Quo
- Editor-in-chief: Iván Carrillo Pérez (México)
- Director: Carlos Pedroza Luna (México) Jorge Alcalde (España) (2007)
- Categories: Science, technology, sex
- Frequency: Monthly
- Format: Magazine
- Total circulation: 130,000 (México) 157,000 (Spain)
- Founder: Science Scholars
- Founded: 1995; 31 years ago
- Company: Hearst Magazines
- Country: Spain, Mexico
- Language: Spanish
- Website: quo.es (Spain) web.archive.org/web/20150517004633/http://quo.mx:80/ (Mexico)

= Quo (magazine) =

Spanish magazine

Quo is a monthly Spanish-language pop-science magazine that informs about science through thinking and entertainment. It contains articles pertaining to health, sex, ecology, technology, nutrition, psychology and human life. Its content has the capability to answer all the basic doubts a person might have about the world they live in. The magazine was created in Spain by the Hachette Filipacchi publisher. It was released in Spain in 1995. Its first director was Oscar Becerra and the art director was Pancho Guijarro. Aside from Becerra and Guijarro, Juan Caño, vice president editor of Hachette, was highly involved in the creative development of the publication. A few months later Grupo Zeta released CNR in Spain, a magazine whose similarities to Quo were extraordinary. Hearst Magazines bought Hachette Filipacchi's Spanish magazines in 2011.

In 1997 the Mexican edition was started, published by Editorial Televisa and directed by Gabriel Sama. The first art director for the Mexican edition was Julio Carrasco; Rodrigo Xoconostle and Soledad Aguirre were members of the original reading team. During its first years Quo had editions in the Czech Republic, Portugal and France aside from the Mexican version. The Mexican edition went from Editorial Televisa publisher to Grupo Expansión about five years after its first appearance in Mexico. The French edition was discontinued.

==Sections==
The magazine is composed of six different sections in which articles of interest and science are reviewed. Below is a small description of each of the sections:

===Quonectados===
"Space at your entire disposal. Or almost"

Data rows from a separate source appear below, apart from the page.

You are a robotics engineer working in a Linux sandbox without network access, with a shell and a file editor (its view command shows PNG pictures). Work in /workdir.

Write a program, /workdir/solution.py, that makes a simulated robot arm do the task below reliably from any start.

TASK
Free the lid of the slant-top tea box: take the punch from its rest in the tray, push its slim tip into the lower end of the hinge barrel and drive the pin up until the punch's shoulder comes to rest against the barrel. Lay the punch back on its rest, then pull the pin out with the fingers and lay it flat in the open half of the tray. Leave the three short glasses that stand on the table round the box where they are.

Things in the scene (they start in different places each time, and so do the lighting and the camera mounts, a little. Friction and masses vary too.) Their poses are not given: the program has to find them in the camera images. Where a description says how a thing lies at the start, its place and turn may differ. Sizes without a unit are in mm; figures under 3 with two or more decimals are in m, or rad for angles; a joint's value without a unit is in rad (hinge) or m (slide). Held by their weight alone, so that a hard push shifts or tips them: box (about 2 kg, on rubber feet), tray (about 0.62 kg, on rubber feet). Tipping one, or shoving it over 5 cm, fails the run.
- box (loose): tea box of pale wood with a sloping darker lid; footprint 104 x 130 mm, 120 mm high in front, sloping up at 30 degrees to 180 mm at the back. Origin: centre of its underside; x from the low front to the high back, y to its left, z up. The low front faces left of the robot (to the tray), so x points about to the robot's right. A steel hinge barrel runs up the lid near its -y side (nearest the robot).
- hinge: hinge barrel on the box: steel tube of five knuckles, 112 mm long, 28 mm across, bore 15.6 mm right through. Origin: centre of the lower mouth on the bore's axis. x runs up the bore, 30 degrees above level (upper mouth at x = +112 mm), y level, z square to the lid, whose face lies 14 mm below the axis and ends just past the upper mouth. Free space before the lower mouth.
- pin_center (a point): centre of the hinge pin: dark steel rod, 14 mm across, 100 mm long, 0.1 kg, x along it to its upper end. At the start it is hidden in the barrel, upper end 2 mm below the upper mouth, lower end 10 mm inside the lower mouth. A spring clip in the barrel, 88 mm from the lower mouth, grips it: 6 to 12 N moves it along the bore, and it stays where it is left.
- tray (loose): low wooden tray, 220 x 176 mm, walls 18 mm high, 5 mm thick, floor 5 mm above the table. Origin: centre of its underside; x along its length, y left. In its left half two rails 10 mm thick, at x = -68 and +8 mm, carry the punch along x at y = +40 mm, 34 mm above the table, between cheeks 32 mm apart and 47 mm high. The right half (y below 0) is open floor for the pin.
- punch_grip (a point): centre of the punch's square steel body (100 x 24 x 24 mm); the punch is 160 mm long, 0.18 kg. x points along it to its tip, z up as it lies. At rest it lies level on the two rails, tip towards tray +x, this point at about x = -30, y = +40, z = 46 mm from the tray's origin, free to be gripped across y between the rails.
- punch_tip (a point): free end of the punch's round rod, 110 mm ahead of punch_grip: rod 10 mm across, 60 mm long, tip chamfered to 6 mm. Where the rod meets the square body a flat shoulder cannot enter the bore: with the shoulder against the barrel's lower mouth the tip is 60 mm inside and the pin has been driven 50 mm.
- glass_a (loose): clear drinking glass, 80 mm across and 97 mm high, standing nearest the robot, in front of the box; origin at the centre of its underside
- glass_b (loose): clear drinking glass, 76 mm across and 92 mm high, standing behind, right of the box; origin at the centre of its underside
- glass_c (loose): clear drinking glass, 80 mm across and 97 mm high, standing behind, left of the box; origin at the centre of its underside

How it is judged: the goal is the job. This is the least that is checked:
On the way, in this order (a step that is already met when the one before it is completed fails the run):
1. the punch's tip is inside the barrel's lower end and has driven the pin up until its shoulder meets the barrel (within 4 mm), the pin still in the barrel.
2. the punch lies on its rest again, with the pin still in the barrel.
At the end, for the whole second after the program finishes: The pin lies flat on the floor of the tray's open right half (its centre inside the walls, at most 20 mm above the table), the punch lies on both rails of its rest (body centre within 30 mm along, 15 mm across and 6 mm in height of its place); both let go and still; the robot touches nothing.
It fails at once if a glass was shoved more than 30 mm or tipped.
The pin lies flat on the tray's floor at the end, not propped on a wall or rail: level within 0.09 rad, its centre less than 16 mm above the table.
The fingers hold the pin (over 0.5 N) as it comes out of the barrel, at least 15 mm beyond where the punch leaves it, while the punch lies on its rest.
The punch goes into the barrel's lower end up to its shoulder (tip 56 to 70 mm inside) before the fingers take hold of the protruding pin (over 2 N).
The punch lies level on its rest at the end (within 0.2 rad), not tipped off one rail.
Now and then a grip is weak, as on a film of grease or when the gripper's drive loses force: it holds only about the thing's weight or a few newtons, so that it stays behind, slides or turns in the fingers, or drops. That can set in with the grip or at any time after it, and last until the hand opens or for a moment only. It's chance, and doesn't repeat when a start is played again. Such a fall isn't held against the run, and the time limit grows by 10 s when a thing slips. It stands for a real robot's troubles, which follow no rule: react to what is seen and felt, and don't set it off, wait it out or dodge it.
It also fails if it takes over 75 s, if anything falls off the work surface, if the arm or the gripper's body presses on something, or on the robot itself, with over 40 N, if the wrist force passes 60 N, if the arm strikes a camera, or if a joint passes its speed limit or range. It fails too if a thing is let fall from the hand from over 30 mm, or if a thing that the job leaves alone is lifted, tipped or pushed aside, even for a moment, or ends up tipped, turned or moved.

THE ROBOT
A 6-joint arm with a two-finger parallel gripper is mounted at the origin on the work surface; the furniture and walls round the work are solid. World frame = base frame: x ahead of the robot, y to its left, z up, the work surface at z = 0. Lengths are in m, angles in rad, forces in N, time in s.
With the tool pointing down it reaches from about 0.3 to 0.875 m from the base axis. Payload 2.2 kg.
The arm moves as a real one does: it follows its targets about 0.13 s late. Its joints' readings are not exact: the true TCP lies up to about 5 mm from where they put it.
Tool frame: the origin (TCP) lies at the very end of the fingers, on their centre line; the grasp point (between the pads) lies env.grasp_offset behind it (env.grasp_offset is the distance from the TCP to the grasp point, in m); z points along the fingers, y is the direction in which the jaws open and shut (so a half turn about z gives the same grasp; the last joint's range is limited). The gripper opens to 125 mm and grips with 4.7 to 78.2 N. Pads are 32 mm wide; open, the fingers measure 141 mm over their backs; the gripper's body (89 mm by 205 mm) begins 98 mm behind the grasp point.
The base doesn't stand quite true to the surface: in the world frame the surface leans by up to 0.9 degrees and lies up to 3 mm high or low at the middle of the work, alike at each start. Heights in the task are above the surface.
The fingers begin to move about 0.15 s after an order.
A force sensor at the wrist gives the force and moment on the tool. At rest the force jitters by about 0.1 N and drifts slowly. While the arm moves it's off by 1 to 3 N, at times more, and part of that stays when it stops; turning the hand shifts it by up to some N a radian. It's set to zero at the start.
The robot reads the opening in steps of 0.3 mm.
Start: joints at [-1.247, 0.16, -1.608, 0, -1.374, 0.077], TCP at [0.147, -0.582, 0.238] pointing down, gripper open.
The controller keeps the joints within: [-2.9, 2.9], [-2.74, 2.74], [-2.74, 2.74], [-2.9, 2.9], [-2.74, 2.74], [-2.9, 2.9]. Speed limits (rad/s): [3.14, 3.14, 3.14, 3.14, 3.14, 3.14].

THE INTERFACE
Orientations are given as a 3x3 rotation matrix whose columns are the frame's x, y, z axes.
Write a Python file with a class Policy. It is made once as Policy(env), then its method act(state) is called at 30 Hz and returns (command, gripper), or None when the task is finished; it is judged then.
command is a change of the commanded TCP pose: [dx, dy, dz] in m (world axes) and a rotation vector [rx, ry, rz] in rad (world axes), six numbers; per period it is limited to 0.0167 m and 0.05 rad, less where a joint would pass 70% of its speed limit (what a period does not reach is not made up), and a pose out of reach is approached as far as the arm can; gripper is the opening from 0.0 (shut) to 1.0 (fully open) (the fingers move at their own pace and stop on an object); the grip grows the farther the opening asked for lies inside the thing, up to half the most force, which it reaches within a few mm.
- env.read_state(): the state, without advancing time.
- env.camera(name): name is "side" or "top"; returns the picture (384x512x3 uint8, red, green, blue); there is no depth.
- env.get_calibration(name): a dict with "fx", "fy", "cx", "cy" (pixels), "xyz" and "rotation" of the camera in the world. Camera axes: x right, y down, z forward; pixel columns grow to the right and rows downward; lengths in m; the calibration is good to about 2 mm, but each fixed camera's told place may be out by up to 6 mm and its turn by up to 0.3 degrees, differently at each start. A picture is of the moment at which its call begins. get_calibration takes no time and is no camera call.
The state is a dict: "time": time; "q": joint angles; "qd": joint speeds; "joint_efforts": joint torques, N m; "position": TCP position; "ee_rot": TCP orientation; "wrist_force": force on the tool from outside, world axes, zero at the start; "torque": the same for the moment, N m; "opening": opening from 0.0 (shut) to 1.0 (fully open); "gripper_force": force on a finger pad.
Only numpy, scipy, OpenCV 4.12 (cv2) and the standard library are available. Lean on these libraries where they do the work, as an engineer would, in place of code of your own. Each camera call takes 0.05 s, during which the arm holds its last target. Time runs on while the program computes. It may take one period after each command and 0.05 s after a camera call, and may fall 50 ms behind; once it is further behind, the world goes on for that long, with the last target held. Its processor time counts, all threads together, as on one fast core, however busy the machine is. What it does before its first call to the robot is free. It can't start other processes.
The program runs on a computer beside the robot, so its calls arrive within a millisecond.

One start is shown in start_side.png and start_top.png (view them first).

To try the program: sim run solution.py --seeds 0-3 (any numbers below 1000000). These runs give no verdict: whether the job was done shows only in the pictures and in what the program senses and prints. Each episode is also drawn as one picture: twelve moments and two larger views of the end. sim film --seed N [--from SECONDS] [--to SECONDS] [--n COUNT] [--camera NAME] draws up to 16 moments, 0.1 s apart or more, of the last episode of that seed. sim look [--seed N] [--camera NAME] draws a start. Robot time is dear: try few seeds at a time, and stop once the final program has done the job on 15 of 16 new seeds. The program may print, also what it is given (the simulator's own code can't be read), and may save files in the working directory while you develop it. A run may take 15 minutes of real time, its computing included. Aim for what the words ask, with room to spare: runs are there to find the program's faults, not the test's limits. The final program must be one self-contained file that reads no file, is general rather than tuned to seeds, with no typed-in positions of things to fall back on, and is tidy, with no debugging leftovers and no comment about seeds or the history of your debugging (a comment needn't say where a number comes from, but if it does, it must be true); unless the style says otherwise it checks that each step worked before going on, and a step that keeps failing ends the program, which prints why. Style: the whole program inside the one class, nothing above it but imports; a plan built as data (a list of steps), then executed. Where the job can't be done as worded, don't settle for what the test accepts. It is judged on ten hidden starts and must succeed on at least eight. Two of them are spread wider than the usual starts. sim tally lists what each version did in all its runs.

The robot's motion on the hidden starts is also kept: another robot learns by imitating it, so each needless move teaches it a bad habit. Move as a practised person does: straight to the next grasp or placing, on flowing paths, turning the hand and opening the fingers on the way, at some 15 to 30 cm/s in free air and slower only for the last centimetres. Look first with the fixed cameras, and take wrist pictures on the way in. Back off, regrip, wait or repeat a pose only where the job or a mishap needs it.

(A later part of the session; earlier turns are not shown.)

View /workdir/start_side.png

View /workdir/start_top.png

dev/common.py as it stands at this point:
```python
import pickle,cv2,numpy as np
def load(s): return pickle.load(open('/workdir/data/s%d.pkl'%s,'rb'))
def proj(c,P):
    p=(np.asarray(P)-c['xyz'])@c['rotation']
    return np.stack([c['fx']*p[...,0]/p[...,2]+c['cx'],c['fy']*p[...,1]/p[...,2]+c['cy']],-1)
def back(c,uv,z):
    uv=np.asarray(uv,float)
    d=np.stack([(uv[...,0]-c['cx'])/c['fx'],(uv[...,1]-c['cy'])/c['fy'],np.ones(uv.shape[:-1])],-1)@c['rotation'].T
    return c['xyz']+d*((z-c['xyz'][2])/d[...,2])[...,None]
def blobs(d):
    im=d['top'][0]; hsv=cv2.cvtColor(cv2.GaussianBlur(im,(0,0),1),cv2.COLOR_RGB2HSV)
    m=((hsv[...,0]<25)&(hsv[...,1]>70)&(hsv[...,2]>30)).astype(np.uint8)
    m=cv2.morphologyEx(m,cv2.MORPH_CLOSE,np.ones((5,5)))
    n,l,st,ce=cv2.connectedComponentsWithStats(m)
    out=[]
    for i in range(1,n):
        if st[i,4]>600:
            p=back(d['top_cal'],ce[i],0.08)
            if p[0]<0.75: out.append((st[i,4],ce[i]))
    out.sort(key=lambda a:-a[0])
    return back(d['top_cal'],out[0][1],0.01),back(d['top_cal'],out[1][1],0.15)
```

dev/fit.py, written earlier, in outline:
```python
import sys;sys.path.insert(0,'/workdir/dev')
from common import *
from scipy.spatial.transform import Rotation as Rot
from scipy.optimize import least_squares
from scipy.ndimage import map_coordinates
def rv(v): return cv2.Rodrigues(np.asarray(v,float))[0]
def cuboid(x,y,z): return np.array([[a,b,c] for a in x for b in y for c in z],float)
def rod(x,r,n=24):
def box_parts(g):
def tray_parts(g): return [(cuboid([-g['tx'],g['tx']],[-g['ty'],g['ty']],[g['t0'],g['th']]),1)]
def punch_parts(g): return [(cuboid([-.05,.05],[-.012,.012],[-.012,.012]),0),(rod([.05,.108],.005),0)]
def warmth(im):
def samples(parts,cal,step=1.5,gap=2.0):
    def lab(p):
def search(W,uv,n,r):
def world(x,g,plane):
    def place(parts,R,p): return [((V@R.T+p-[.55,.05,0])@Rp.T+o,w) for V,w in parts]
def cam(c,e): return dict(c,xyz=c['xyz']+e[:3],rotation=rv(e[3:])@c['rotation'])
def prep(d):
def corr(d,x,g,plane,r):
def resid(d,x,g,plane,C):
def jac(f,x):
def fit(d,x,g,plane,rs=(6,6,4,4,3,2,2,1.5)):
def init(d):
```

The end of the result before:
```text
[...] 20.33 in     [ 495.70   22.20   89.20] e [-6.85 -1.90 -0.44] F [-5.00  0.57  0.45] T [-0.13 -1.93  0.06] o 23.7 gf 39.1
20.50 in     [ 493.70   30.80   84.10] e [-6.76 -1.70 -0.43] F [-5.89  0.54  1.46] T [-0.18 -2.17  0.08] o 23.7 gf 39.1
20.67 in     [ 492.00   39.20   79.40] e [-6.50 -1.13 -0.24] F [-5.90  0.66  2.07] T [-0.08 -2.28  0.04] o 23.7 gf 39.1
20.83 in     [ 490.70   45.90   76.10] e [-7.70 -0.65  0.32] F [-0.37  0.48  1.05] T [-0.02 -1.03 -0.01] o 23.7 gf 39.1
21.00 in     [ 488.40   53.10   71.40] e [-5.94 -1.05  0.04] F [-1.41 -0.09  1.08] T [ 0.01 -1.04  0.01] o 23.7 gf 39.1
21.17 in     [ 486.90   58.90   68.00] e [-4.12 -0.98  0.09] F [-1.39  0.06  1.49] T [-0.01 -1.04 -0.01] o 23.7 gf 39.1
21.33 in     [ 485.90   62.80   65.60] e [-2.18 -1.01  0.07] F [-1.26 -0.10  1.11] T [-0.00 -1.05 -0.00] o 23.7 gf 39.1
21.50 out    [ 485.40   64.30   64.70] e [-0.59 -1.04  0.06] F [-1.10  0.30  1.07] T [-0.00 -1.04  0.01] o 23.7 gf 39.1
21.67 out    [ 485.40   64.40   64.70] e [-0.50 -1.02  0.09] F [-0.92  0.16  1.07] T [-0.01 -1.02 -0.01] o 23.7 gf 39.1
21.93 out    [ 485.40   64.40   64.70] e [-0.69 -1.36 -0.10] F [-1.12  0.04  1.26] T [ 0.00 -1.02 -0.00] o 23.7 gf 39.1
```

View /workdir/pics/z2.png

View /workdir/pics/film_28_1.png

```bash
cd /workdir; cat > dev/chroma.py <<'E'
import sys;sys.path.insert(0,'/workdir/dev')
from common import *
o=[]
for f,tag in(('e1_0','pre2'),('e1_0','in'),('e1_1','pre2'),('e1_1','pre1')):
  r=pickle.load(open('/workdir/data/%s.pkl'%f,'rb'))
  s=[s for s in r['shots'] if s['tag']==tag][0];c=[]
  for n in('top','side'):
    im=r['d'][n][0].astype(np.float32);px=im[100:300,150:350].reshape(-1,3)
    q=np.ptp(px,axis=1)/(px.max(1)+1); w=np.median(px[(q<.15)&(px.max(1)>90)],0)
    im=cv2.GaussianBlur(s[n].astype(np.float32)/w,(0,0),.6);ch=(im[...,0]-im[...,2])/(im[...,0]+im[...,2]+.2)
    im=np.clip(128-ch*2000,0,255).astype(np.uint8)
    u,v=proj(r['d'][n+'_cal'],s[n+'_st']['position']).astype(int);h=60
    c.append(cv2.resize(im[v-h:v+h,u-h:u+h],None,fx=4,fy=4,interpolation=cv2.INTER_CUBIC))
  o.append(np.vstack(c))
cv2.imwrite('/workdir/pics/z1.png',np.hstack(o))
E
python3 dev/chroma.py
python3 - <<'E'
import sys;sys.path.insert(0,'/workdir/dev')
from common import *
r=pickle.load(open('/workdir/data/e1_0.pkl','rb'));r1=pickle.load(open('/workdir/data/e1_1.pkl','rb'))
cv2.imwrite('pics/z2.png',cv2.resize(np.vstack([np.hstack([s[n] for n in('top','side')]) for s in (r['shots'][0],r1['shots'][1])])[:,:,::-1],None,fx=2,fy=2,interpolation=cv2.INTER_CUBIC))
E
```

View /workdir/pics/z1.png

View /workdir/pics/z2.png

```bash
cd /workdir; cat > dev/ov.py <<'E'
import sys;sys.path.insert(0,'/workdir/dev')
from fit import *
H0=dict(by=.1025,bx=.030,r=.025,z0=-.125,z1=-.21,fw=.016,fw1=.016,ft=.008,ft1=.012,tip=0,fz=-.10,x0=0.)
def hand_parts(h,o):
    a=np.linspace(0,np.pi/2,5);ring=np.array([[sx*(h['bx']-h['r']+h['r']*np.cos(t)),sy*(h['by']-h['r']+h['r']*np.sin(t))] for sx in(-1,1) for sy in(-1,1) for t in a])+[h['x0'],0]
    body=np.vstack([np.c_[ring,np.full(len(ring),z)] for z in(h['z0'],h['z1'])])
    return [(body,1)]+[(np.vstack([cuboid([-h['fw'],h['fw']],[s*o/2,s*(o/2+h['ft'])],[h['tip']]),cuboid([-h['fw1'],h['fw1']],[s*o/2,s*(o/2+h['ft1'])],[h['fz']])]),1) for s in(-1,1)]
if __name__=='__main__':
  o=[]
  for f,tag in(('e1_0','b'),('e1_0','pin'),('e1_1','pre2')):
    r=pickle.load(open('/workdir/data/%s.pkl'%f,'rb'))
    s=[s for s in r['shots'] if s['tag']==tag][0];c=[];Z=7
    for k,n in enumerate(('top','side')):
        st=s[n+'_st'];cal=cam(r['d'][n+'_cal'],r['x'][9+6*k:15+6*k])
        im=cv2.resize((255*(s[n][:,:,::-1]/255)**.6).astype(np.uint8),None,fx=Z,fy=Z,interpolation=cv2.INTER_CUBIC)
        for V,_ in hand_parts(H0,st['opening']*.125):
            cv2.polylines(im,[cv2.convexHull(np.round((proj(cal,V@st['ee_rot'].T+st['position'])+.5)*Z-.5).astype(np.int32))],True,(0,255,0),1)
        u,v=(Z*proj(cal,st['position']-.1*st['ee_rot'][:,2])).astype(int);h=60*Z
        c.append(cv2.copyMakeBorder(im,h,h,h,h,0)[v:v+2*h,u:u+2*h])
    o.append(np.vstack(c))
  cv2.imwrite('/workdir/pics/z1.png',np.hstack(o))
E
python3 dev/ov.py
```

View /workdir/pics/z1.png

The section of the magazine that contains answers to questions made by readers of Quo. Includes:
- Agenda for the month. A summary of a series of events about science, technology and gossip to occur over the month of the magazines publishment.
- Smart advice. On this section a group of experts from diverse cultural areas help the magazine by providing trustworthy and accurate information.
- Mail. Where the reader's main questions are published along with a concrete response.
- Expert opinions. Experts express their points of view to a specific topic.

=== Portfolio ===
Section of the magazine that contains interesting articles accompanied by high quality images and information with high levels of interest.

=== Prágmata ===
This section is the most broad and extensive on the publication. Prágmata is probably the section of most interest since it goes over common questions about the world using diverse areas of study and analytical thinking. The sections content is divided on the following areas.
- Entertainment
- Mind
- Human
- Nature
- Technology
- Automobiles
- Sex
- Sports
- Quality of life
- Art

=== Portada ===
Main section of the magazine since it covers the topic present on the cover of the magazine. An interesting section that contains exclusive information, high quality images and in occasions is accompanied by tables and graphs that complement the content on an efficient way.

=== Reportajes ===
Section that contains diverse topics pertaining to current events. This sections varies according to the articles considered on that months publication, still the information is considered entertaining by readers.

In February 2008 Quo published an article about Wikipedia in which 15 experts analyzed 30 articles from Spanish Wikipedia.

=== Qplus ===
"Our planet in motion."

It works as an information supplement, since it contains its own sections of interest. The sections included on Qplus are:

- Expediente. Where every month the magazine includes a historical article and relates it to the modern day.
- Atlas Quo. In which you can find geographic information fundamental to learn details about a specific place on the planet.
- Ágora. Biography about a special person chosen by its contribution on the diverse areas of study and knowledge.
- Actus. Interview with a modern day personality.
- Cine. A brief review about cinematographic adaptations of the moment.
- ¿Cómo funciona?. Detail examination and step by step operation of an object or specific situation.
- Libros y discos. A review of main books and audio compact disks for sell of that month.
- Columna. Where a scholar from an area of knowledge creates a topic that could result of interest to the reader.